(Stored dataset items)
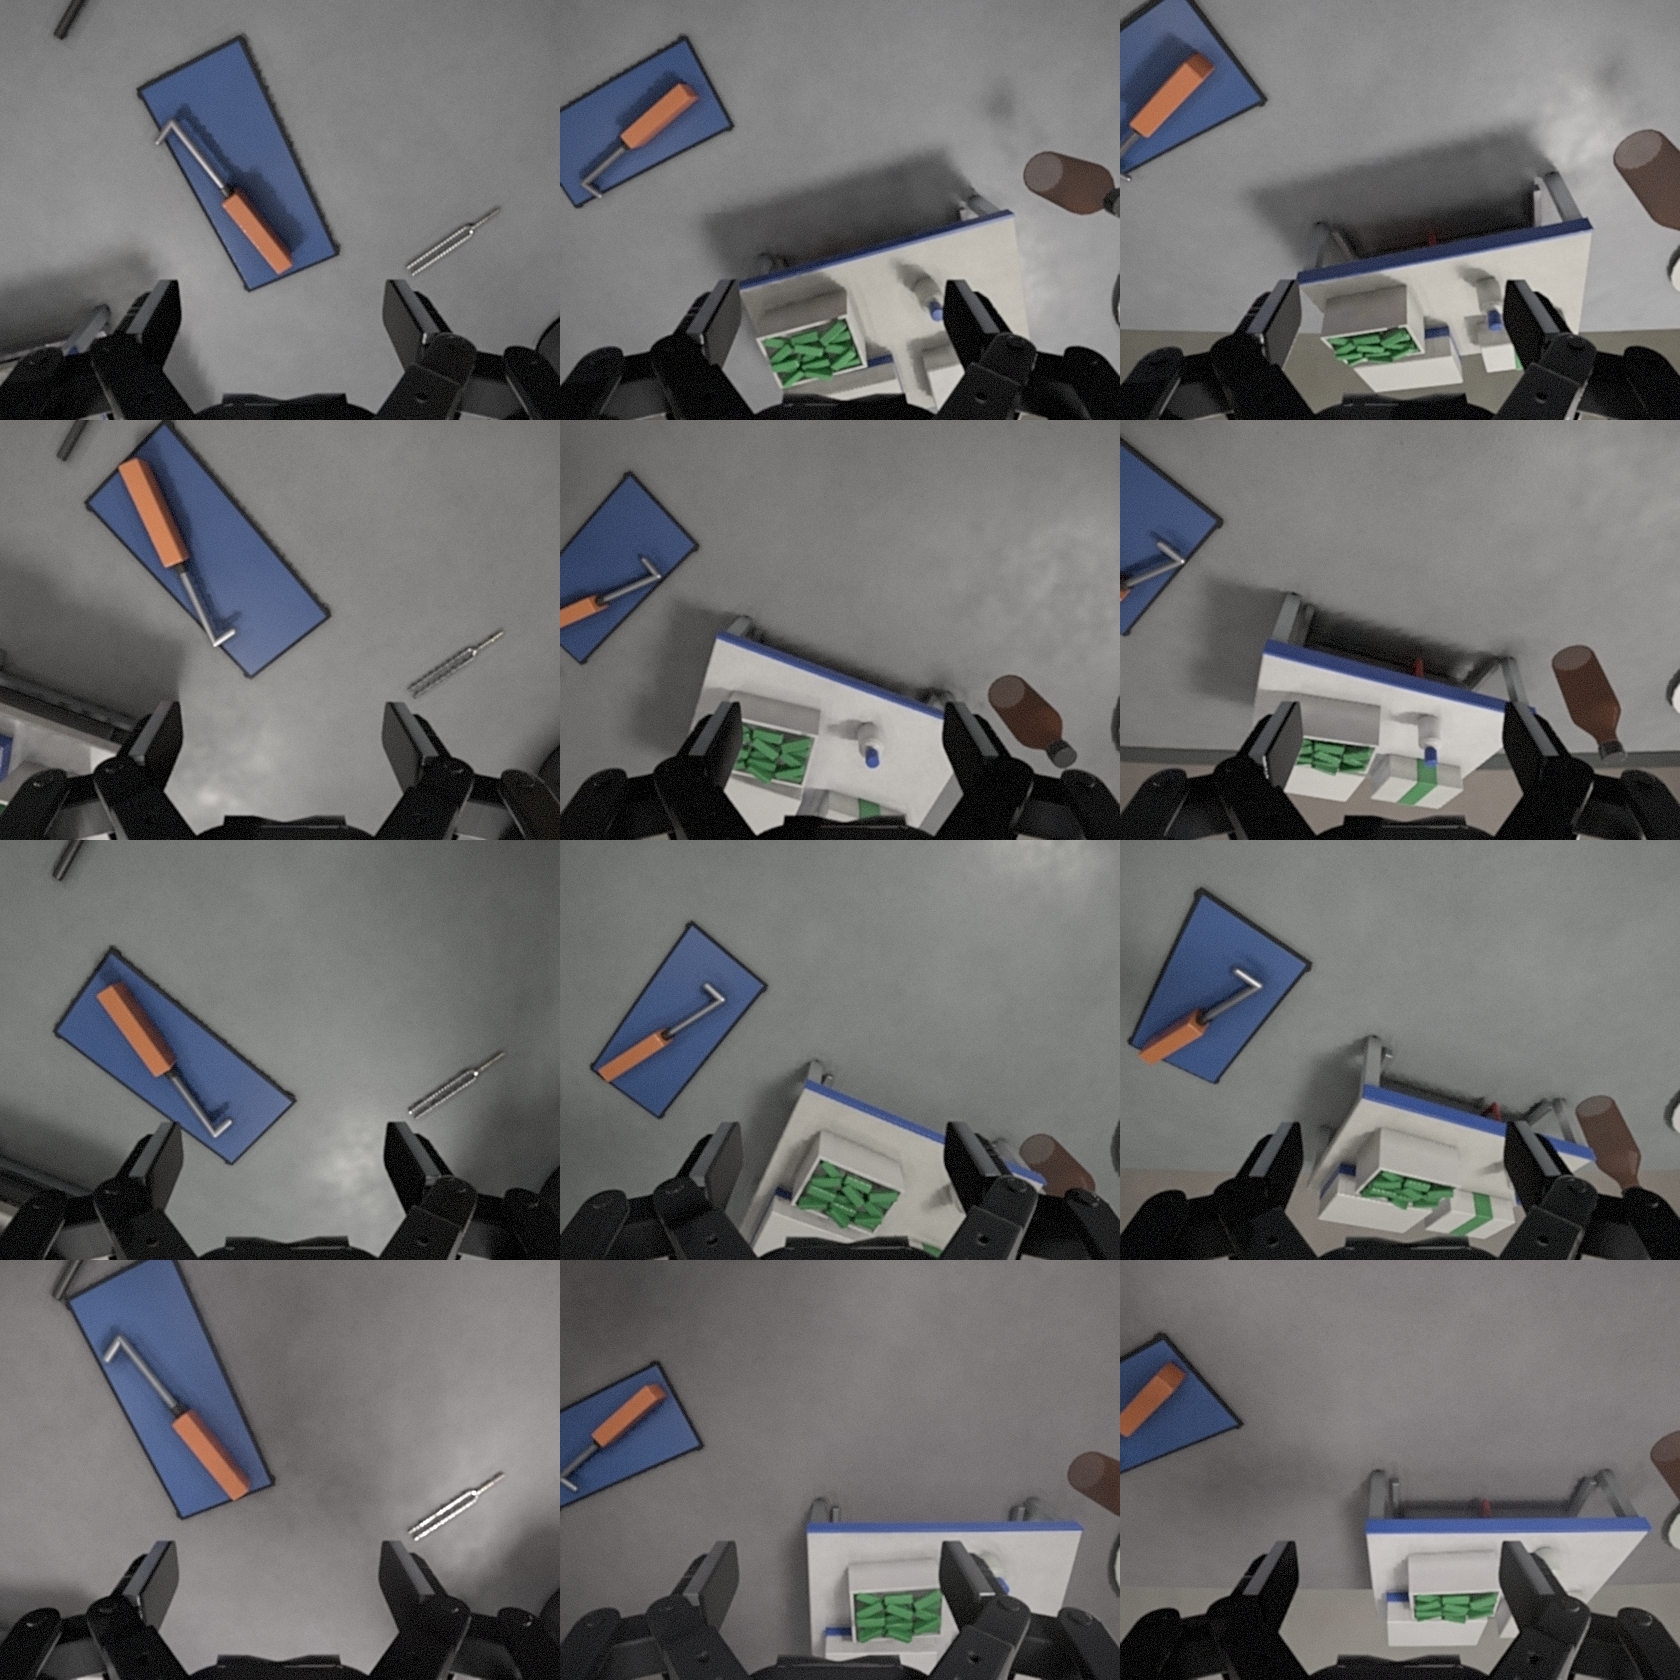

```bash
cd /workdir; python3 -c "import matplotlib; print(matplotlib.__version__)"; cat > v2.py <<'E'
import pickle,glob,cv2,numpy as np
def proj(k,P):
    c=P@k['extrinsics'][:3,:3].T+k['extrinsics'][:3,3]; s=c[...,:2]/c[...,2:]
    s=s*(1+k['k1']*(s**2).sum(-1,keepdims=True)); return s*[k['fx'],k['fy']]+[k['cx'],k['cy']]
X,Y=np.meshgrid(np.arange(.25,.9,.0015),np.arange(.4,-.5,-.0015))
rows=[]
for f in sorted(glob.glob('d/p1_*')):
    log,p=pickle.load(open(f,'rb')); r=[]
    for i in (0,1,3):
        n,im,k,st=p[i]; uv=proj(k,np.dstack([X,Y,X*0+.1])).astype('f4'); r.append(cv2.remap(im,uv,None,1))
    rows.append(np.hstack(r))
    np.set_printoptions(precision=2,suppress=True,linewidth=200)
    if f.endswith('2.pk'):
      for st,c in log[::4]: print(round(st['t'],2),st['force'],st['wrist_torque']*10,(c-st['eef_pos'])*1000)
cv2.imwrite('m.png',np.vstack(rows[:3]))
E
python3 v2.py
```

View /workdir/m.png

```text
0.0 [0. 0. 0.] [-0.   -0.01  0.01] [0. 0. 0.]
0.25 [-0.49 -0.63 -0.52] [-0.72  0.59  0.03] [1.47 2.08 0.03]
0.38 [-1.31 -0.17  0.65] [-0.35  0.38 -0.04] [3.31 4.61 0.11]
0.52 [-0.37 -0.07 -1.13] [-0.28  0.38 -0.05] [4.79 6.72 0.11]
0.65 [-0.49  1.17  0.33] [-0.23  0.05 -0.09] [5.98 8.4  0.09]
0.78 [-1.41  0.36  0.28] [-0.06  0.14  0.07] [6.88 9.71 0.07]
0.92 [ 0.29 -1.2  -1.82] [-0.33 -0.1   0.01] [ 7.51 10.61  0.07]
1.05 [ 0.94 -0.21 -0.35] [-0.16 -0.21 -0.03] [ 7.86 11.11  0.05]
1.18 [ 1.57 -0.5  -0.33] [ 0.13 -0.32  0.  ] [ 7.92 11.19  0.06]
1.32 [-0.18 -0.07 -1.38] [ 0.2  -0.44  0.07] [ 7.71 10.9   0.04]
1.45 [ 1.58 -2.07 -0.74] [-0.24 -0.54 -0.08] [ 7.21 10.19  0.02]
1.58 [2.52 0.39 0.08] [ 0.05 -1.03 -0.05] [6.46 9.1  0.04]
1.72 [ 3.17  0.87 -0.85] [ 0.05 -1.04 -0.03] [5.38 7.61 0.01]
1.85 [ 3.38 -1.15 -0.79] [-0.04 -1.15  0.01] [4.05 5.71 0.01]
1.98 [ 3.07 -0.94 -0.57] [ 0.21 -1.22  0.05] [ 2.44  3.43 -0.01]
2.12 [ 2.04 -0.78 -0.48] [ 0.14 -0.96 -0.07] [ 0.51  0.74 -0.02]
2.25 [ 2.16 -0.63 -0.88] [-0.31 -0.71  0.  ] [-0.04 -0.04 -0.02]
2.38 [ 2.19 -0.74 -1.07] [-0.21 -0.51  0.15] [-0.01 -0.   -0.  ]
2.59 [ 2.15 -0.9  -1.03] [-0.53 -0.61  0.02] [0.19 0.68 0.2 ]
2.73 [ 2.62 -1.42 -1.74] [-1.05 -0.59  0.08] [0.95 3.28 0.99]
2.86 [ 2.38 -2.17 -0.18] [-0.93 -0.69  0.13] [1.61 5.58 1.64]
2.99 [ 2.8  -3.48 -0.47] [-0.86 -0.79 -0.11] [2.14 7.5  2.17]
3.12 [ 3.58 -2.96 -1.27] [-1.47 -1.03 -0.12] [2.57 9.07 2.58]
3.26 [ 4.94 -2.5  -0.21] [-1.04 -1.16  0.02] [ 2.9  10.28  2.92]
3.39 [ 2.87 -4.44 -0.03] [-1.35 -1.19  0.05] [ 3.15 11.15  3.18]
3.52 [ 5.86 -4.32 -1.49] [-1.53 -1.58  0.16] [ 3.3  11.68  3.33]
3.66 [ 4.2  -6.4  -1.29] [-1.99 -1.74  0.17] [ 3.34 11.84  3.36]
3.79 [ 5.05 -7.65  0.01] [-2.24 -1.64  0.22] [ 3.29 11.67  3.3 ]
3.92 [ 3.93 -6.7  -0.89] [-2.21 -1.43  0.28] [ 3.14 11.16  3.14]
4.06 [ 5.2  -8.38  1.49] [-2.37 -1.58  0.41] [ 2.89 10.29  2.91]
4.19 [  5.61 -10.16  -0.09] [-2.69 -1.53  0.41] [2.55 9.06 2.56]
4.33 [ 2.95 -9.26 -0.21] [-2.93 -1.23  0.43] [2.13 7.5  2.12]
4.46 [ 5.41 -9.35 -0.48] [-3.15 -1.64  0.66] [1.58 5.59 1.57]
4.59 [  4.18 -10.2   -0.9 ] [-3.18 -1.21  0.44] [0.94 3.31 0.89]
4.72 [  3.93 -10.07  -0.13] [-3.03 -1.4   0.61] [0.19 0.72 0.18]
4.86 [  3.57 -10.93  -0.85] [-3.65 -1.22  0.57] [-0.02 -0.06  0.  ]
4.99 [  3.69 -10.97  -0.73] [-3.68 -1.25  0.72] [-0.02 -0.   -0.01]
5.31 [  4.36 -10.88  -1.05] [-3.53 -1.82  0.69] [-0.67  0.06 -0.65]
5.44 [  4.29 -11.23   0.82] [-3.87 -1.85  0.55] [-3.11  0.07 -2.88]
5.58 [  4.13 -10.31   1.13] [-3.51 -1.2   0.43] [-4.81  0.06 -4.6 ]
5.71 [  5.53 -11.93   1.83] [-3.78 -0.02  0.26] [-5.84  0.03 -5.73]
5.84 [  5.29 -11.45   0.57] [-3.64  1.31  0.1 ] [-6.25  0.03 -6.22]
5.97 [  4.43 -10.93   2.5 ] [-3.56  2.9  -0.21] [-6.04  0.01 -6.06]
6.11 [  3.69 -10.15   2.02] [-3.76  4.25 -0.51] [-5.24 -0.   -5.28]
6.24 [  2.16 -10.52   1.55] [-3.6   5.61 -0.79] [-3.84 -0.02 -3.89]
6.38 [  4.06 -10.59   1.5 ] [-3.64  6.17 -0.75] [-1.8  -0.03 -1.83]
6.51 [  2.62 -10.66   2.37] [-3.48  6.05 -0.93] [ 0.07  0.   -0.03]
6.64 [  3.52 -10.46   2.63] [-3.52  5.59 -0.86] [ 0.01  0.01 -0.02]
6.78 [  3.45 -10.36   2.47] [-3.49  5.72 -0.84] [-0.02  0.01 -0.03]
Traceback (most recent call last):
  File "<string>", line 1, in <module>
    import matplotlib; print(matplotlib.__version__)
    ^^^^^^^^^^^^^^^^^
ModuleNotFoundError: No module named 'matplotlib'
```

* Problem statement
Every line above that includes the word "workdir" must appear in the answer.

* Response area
cd /workdir; python3 -c "import matplotlib; print(matplotlib.__version__)"; cat > v2.py <<'E'
View /workdir/m.png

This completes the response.